With the beginning of contract negotiation already executed during the bidding stage, procurement can then move from delivering a letter of intent to a fully negotiated and signed contract with maximum efficiency. A digital contract management platform easily facilitates this process, and then provides ongoing benefits through improved supplier performance monitoring if connected with other enterprise systems that evaluate various performance metrics.

Benefits of Contract-Centric Sourcing

While moving contract management to the beginning of sourcing creates a new model and workflow for procurement, the benefits that organizations can realize outweigh the challenges of process redesign.

Perhaps most obvious is the ability to accelerate the pace of sourcing. Integrating contracts into the full sourcing lifecycle makes the whole process faster — from forming a category strategy to cutting out back and forth during bidding and streamlining delivery of the final award. Acceleration from contract management could support agile product development, moving ideas from design/engineering into production seamlessly instead of holding up the process in securing parts or essential components.

Acknowledging the importance of contract management to sourcing will also better support legal departments, which will know procurement is taking appropriate measures to protect the business from external risks. Putting potential regulatory compliance hurdles front and center in the sourcing process (e.g., GDPR, RoHS, anti-slavery laws) forces suppliers to address potential issues proactively, ensuring the business won’t be, for example, incorporating restricted substances or inputs made with forced labor into its products. This can also apply to reputational risks, as procurement can incorporate CSR factors such as supplier diversity into its sourcing strategy.

Finally, procurement organizations can never ignore the value of savings within a sourcing exercise, and advancing contract management to the beginning of sourcing does just that by optimizing the entire process. By applying artificial intelligence-based analytics to contracts analysis, automating routine labor in bid solicitation and negotiations, and streamlining the award process for full-time employees, procurement organizations can bring additional savings totaling as much as 3.5% of all external spend down to the bottom line, according to estimates from McKinsey & Company. What’s more, the time saved by eliminating excess back and forth with vendors can then be applied to more worthwhile projects, whether executing a more ambitious contract-backed category strategy or supporting supplier innovation efforts.

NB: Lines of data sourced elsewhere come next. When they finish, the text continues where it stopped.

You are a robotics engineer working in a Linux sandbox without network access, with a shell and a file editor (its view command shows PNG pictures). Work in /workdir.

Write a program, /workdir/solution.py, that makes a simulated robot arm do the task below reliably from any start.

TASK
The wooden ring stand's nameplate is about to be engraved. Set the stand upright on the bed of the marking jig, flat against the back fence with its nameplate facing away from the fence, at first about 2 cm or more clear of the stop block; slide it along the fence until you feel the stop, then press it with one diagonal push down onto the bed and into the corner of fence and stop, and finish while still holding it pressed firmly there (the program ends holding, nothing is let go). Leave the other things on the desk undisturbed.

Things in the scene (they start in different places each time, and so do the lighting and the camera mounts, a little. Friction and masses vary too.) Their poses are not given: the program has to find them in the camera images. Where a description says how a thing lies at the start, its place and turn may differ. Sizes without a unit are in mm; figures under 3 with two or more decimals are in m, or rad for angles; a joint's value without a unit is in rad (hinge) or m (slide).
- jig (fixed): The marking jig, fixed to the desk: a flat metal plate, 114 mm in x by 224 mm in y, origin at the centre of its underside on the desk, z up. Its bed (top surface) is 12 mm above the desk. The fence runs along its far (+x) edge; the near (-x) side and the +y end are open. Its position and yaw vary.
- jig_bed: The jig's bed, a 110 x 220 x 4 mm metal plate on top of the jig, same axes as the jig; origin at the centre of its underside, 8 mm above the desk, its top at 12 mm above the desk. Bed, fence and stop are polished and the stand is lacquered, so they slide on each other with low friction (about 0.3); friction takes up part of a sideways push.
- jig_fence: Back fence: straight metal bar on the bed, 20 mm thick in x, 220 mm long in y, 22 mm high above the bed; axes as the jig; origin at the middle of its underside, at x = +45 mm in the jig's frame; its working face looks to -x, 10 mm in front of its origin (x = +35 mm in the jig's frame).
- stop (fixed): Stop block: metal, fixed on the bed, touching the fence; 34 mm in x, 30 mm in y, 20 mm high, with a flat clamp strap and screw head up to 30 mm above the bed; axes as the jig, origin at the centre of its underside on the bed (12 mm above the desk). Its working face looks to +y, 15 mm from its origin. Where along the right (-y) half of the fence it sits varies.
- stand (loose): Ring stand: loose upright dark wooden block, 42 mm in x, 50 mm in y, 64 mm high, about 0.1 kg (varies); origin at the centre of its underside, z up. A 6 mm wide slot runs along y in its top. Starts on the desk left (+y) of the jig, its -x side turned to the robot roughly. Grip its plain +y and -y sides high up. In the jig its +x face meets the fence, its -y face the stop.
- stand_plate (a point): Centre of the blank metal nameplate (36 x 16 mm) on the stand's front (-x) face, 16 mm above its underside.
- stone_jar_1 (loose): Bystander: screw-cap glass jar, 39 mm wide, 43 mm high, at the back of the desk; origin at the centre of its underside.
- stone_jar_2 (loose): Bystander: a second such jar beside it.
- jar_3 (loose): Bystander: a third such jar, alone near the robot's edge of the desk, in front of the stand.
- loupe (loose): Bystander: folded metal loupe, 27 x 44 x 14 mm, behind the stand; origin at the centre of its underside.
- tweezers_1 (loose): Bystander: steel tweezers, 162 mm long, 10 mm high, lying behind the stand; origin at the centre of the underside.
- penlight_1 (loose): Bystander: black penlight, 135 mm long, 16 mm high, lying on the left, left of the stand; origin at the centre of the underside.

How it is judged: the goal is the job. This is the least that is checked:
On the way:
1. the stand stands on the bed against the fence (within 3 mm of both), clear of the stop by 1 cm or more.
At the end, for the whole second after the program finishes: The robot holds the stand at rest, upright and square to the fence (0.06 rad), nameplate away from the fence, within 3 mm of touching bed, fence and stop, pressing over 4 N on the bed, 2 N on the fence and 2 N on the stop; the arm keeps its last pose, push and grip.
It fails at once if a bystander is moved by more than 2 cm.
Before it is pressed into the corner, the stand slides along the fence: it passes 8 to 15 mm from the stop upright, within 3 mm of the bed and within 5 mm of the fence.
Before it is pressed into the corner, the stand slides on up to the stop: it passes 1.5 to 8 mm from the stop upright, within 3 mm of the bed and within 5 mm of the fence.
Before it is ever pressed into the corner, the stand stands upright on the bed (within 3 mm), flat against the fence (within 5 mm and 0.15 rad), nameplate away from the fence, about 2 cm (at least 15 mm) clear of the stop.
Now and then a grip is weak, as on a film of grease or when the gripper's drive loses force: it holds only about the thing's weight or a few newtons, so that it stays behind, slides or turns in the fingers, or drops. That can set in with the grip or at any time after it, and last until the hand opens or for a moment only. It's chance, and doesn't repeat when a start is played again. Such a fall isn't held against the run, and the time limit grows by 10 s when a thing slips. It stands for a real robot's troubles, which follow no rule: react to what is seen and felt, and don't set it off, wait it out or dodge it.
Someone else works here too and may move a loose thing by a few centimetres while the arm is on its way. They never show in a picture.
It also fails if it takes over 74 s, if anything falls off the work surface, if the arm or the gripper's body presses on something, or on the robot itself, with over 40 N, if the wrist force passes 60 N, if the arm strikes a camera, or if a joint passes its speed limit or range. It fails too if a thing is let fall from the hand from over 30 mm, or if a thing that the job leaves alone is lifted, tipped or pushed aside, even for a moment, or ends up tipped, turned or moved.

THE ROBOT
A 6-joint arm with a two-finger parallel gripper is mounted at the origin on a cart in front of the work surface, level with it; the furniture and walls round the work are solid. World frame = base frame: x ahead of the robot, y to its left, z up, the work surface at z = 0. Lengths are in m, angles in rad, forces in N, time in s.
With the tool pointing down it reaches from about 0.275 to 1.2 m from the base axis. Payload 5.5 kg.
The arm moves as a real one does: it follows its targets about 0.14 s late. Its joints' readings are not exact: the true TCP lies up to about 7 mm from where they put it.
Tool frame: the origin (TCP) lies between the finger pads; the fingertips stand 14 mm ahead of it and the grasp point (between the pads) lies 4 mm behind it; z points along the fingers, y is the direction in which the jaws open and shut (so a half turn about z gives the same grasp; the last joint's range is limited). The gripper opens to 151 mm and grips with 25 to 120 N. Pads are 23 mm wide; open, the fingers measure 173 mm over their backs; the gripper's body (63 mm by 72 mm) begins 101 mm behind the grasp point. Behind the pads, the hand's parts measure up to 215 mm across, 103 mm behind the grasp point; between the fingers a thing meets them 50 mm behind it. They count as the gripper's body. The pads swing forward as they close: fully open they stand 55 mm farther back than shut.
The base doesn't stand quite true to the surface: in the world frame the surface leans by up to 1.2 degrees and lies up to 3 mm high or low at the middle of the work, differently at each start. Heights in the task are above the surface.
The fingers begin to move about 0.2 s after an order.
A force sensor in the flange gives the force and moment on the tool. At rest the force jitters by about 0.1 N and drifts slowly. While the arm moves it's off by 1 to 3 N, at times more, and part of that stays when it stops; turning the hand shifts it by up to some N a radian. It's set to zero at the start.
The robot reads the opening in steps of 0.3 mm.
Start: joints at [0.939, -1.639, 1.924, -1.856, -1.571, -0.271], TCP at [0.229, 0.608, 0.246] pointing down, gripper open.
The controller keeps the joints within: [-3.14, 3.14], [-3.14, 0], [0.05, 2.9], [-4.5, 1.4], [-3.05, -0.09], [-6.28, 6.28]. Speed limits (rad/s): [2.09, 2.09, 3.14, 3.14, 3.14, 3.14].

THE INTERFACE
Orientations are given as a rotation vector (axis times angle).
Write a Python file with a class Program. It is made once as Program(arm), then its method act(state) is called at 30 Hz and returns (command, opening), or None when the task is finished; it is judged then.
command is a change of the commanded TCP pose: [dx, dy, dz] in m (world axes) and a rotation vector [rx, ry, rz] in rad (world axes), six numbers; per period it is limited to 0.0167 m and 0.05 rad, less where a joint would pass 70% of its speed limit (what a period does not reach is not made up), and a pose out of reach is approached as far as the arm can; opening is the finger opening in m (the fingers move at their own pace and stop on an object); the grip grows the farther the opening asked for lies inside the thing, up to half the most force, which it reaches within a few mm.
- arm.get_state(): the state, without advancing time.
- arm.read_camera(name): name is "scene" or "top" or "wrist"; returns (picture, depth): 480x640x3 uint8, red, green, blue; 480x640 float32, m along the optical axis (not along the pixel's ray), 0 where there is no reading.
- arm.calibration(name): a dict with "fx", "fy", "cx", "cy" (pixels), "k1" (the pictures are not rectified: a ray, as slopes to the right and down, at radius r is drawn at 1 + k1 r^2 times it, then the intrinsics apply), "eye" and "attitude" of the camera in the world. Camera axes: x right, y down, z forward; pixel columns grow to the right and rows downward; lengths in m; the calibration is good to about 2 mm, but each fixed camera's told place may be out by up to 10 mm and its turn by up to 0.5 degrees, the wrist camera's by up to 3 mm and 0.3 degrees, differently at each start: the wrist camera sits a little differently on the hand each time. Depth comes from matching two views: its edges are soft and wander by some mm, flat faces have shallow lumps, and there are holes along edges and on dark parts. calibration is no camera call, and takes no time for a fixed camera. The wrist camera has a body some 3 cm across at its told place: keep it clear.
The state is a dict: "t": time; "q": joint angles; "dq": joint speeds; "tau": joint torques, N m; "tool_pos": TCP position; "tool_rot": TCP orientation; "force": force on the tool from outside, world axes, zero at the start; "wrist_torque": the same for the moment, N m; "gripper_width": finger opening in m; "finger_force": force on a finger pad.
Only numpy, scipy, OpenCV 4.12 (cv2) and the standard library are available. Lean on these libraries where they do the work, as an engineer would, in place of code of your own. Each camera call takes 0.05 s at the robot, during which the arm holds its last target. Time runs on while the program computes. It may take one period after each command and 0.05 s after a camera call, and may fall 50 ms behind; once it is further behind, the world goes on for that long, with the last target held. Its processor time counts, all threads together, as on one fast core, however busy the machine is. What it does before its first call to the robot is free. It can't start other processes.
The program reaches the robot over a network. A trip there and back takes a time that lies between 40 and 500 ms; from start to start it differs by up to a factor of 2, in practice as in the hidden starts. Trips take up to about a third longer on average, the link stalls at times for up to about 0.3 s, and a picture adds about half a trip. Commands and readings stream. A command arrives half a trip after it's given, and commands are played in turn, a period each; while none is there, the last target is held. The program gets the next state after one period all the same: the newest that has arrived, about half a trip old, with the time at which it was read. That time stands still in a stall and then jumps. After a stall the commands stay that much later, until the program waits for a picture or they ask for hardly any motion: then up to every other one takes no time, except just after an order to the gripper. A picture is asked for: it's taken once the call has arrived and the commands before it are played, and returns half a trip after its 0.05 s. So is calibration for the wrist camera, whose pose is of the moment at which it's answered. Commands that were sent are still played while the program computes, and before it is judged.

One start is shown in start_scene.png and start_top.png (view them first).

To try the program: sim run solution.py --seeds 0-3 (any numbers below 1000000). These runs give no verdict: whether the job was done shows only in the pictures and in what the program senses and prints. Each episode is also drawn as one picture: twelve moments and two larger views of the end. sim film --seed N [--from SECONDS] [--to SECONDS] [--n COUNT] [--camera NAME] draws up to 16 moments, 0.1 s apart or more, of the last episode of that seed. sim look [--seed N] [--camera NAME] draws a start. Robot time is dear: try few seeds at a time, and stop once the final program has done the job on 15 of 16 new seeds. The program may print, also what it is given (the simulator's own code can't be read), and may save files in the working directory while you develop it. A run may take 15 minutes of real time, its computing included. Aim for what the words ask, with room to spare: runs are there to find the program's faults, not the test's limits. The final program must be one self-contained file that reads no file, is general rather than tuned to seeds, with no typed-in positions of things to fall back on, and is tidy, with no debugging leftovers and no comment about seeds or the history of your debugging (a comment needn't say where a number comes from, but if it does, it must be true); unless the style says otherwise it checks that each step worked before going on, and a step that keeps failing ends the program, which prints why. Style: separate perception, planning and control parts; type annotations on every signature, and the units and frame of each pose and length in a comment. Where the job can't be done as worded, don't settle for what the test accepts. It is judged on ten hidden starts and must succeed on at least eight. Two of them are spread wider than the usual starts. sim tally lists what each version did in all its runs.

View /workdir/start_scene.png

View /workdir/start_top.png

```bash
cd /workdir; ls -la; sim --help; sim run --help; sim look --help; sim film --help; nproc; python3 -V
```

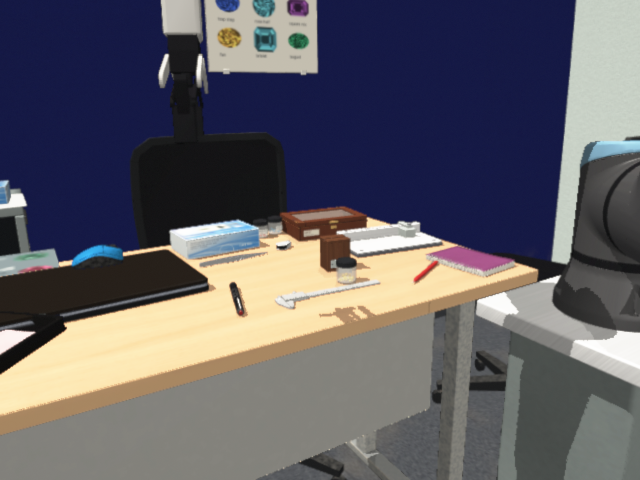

Starting from the Foundation

Taking a digital approach to contract management is a key way to enabling enterprise-wide digital transformation. Because there is nothing more business critical to a firm than its contracts, prioritizing a strategic, digital-first approach to contract management creates a foundation for other fully digital processes. Naturally, this also applies to sourcing.

While the process of evaluating and selecting suppliers has always incorporated contract management, putting contracts at the outset of sourcing is a fundamental change to the source-to-contract cycle. But with new capabilities enabled by digital contract management platforms, such an approach to sourcing is now not only feasible but an attractive way for procurement organizations to deliver numerous new benefits from this essential business process.